2. Materials and Methods

2.1. Experimental Database

To establish the 3D-QSAR models, we selected a set of 32 compounds from the recently published work of Anan, K et al., including NR2B-selective antagonists that inhibit the binding of [3H]-ifenprodil to rat brain membranes [8], as summarized in Figure 1. Then, we randomly divided this complete set into two subsets: the first one (training set) included 26 compounds that were used to build the model, and the second one (test set) included 6 compounds to validate the established model, as marked in Table 1.

2.2. Optimisation and Alignment

With the assistance of SYBYL-X 2.0 software (Tripos, Inc., St. Louis, MO, United States of America USA), we first constructed the thirty-two molecules, which were optimized using the Tripos force fields and Gasteiger–Huckel atomic partial charges. Then, the convergence parameter of the Powell gradient algorithm was specified to be 0.001 kcal/(mol.A), with a maximum of 10,000 iterations to guarantee the conformational stability for each molecular system by making the energies in Kcal/mol completely minimized [20,21,22]. In the second stage, we aligned the set of molecules as one of the most significant steps to ensure the robustness of the CoMFA and CoMSIA models [23,24].

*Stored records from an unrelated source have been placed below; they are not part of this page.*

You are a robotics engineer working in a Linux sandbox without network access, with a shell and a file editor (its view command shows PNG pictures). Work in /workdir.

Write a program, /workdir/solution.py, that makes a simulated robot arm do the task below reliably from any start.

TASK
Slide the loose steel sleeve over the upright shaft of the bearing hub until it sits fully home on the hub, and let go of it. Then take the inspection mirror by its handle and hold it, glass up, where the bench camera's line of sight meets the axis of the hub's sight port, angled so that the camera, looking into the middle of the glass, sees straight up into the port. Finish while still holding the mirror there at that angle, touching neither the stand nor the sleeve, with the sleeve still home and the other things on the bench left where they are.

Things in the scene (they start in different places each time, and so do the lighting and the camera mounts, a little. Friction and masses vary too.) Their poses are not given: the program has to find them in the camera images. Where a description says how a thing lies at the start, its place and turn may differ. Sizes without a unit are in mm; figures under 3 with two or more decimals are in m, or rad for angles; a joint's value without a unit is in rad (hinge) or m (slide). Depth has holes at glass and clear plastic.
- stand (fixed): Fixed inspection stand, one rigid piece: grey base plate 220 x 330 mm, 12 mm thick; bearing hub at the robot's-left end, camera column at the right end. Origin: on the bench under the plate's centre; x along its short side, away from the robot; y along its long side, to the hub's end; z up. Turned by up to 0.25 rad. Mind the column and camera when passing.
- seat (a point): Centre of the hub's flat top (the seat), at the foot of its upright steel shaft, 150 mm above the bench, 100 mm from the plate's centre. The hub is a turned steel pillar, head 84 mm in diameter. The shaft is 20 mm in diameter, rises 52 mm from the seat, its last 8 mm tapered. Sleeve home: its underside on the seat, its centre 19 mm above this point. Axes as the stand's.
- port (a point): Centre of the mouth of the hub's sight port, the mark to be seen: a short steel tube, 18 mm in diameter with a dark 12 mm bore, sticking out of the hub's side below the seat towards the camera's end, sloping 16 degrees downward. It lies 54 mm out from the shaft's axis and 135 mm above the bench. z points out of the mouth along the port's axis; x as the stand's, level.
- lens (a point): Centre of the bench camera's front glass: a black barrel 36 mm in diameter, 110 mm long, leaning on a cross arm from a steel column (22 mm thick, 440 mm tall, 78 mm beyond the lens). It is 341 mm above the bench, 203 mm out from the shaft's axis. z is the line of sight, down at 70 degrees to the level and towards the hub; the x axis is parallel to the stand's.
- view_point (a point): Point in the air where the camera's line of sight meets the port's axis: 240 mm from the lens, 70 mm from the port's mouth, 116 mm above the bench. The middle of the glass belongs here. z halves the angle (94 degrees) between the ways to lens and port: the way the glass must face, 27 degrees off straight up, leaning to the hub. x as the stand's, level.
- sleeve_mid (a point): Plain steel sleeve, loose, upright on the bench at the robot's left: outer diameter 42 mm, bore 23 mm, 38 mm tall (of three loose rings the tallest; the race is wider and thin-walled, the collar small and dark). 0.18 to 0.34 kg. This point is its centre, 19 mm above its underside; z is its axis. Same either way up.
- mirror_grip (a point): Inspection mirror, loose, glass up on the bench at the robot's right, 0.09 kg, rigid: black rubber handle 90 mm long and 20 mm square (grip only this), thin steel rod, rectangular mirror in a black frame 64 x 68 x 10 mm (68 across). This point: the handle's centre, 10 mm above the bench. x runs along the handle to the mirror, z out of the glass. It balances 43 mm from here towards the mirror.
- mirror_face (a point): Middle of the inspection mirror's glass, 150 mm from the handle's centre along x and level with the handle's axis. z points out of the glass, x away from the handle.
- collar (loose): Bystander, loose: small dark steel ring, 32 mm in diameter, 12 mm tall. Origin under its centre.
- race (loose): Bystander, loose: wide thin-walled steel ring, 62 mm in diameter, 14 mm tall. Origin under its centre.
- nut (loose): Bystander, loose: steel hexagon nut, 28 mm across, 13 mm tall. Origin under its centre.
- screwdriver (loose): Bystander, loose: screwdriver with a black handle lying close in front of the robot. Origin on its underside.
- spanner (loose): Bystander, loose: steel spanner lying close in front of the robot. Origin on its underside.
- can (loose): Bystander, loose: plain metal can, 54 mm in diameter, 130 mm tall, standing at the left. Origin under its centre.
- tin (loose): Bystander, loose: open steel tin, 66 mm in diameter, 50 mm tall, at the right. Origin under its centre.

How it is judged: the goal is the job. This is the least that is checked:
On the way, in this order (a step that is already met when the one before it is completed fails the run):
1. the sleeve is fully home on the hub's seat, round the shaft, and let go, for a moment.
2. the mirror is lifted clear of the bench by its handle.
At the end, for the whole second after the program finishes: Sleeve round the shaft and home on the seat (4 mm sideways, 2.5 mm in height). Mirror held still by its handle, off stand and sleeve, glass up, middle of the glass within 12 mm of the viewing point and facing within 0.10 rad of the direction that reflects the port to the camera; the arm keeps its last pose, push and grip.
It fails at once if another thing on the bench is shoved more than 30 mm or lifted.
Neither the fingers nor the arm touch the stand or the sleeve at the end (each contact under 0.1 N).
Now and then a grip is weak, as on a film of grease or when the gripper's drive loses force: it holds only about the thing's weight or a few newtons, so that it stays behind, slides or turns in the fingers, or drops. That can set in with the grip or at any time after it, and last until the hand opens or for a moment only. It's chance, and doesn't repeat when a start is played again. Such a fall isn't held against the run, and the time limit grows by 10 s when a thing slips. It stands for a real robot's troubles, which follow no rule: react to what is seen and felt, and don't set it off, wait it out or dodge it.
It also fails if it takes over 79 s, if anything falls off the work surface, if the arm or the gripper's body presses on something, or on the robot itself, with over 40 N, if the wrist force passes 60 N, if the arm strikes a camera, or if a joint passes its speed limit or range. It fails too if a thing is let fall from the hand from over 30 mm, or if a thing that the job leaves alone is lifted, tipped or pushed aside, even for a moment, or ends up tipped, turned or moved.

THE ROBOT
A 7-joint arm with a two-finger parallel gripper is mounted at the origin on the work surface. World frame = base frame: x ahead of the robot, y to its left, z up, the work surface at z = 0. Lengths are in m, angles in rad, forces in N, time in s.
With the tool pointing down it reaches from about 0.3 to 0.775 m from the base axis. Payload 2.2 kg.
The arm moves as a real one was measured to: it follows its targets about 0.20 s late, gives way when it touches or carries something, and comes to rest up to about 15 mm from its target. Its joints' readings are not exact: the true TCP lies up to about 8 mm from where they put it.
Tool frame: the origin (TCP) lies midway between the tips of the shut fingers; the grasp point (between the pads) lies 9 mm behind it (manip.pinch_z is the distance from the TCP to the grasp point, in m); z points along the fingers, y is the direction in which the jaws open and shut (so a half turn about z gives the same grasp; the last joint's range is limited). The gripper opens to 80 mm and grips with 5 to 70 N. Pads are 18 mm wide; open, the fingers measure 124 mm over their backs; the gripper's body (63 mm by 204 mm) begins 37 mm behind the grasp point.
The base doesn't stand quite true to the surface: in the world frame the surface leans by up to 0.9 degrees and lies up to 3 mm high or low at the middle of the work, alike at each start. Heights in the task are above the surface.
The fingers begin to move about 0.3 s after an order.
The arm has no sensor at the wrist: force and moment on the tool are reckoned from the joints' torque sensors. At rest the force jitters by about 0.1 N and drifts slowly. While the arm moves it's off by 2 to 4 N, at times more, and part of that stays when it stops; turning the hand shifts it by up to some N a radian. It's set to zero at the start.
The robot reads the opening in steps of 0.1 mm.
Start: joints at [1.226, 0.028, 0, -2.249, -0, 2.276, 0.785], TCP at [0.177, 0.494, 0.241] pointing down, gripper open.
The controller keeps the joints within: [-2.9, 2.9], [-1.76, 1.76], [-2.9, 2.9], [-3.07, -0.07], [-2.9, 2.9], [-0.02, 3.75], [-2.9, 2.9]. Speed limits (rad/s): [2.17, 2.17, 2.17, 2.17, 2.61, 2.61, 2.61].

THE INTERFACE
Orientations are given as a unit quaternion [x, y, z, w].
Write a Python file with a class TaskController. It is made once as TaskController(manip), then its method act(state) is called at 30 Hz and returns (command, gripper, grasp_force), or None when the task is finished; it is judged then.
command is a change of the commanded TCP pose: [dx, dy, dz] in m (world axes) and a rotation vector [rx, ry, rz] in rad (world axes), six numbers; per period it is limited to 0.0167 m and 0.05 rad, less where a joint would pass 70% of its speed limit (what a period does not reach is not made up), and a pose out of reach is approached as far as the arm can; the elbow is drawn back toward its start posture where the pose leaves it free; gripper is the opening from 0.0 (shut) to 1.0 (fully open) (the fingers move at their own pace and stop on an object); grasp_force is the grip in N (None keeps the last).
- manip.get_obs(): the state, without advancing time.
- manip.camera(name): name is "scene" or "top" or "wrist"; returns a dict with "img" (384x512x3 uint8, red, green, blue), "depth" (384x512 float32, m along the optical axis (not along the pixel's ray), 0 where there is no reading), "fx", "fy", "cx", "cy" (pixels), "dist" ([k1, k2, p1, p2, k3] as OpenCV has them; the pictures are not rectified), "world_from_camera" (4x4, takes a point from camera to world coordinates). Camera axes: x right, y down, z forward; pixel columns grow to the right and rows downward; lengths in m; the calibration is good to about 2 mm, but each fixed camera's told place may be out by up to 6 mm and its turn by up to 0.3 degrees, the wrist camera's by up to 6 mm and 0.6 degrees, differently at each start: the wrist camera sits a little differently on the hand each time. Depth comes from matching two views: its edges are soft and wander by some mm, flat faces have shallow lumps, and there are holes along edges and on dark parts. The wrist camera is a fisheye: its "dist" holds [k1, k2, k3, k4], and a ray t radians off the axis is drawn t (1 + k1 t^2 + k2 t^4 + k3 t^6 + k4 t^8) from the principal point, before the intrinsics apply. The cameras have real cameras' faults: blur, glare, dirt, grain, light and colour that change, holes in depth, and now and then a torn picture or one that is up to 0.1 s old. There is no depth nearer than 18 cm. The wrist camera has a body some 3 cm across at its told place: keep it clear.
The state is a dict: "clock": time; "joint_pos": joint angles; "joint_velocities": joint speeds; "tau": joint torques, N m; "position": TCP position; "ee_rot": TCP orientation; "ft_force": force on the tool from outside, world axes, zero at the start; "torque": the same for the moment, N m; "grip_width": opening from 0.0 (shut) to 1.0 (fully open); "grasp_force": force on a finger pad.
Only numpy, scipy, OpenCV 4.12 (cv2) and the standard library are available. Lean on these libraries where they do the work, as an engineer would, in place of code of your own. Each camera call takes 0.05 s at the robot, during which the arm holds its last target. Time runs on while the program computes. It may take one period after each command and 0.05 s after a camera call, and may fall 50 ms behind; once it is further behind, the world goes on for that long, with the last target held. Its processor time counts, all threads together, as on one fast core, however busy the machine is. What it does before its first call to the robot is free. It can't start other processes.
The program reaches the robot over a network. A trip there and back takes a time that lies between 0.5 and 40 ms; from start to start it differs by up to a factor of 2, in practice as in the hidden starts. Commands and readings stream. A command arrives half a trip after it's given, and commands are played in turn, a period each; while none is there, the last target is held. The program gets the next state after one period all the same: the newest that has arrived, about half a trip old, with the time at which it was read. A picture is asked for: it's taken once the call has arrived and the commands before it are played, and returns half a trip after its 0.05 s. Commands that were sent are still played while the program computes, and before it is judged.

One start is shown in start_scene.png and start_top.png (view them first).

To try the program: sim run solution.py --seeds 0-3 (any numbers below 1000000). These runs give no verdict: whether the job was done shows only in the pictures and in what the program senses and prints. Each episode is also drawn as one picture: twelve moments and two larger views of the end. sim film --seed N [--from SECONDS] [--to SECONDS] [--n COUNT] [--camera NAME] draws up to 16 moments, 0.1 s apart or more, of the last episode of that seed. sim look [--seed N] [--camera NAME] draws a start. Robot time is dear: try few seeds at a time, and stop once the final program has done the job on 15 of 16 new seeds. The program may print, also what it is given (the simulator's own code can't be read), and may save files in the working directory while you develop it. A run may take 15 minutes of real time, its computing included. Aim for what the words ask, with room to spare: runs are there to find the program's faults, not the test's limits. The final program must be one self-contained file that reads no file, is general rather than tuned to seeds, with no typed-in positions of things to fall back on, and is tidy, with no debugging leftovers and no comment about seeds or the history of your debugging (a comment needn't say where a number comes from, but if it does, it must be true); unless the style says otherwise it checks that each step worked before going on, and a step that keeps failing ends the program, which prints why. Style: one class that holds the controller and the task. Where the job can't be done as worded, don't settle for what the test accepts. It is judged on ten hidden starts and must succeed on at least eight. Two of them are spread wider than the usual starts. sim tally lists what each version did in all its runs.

2.3. Development of 3D-QSAR Models

3D-QSAR models were generated via CoMFA and CoMSIA studies, using the partial least squares (PLS) analysis [25,26], where the steric and electrostatic fields of the CoMFA model were produced with a default energy cutoff of 30 kcal/mol. The attenuation factor and column filtering were defined as default values of 0.3 and 2.0 kcal/mol, respectively. Moreover, many additional physico-chemical descriptors, such as the hydrogen bond acceptor (HBA), hydrogen bond donor (HBD) and hydrophobic fields, were additionally calculated for the CoMSIA model in the identical conditions. A total of sixteen various combinations of fields were considered to develop the best CoMSIA model, as shown in Table 2.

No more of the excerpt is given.